HUI lists several potential revenue sources: sale of syngas and hydrogen, sales of other gases, electricity and heat, and fees for receiving non-recyclable mixed plastic waste. Industrial customers in steel and cement could use on-site hydrogen or low-carbon energy, creating multiple sale points at the plant gate.

However, the RNS is clear that economics are not yet fixed. Any equity participation or revenue-sharing entitlements will be negotiated in a binding agreement. Pricing, margins and cost-sharing are not disclosed.

Positives and watch-outs for shareholders

What looks positive

  • Clear geographic and sector focus – Oman, steel and cement – aligned with national decarbonisation goals.
  • Access pathway to a patented technology via a licence, with HUI also holding exclusive rights to negotiate 10 licences in MENA.
  • Local partners with genuine government and industry touchpoints, improving execution prospects.
  • A defined funding ask of at least $1m tied to a concrete milestone – licence acquisition.

What to treat with caution

  • It is an MoU – not a binding agreement.
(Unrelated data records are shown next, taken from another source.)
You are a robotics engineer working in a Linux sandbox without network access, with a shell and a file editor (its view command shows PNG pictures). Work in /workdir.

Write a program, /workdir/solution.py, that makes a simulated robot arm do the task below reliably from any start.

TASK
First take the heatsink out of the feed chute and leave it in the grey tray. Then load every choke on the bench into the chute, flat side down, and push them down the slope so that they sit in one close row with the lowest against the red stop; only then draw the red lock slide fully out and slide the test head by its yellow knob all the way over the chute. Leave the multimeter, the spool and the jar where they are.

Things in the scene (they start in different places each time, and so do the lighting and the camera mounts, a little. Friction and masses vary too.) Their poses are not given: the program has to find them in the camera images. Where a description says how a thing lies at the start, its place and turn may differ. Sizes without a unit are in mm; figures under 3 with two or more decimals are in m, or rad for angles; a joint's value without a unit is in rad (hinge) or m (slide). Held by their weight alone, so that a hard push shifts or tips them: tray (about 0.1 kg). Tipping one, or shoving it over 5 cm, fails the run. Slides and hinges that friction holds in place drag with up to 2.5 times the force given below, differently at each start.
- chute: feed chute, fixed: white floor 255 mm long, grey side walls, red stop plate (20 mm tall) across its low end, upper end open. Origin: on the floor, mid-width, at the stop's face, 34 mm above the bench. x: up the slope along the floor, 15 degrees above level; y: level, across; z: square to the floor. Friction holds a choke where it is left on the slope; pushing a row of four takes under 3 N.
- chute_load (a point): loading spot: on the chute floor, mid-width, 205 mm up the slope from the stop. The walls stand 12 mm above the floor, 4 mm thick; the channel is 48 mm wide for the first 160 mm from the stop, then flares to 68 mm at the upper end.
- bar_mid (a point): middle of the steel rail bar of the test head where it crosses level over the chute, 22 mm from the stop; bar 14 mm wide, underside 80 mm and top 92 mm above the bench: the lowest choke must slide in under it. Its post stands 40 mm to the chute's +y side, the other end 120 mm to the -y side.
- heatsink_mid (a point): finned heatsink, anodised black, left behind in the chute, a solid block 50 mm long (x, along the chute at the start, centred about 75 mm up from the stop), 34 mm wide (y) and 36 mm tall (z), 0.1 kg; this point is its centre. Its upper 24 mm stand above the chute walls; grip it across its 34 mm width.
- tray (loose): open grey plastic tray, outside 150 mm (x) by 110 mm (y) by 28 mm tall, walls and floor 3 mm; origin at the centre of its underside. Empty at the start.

Funding is not yet secured.
  • Key commercial terms, including any equity or revenue share, are not disclosed and remain subject to negotiation.
  • No timeline is provided for funding closure, licence execution, site selection or deployment.
  • Project delivery depends on regulatory navigation and buy-in from industrial offtakers in Oman.

Who benefits if it progresses

If the licence is secured and industrial deployment follows, winners could include:

  • HUI – advancing its first Omani project, validating the MENA strategy and opening a pathway to additional licences.
  • Industrial partners – potential access to on-site hydrogen and low-carbon energy, plus reduced waste burden.
  • Oman’s policymakers – practical progress toward Vision 2040 and Net Zero 2050 via waste-to-hydrogen.

Near-term catalysts to watch

  • Confirmation that at least $1m of Omani funding has been secured.
  • Signing of a binding agreement setting out economic terms.
  • Execution of an InEnTec PEM technology licence covering Oman.
  • Announcements on target sites, pilot or industrial-scale deployment in steel or cement.
  • Any approvals or formal support from relevant Omani authorities or Be’ah.

My take: early, focused, and potentially strategic

This is a focused move that fits HUI’s strategy. Oman’s policy landscape is supportive, steel and cement are logical entry points, and the partners bring the right local rolodex. The funding target is modest and sensibly linked to a licence milestone rather than a full plant build.

Equally, it is early days. The MoU must translate into money in the bank, a signed licence, and a commercially viable project with clear economics. If HUI can tick those boxes, it strengthens the MENA rollout narrative and could be the first step toward multiple licences. Until then, treat it as a constructive signal rather than a done deal.

Disclaimer: This Blog is provided for general information about investments. It does not constitute investment advice. Information is taken from publicly available sources and any comment is that of the author who does not take any third party comment in the publication.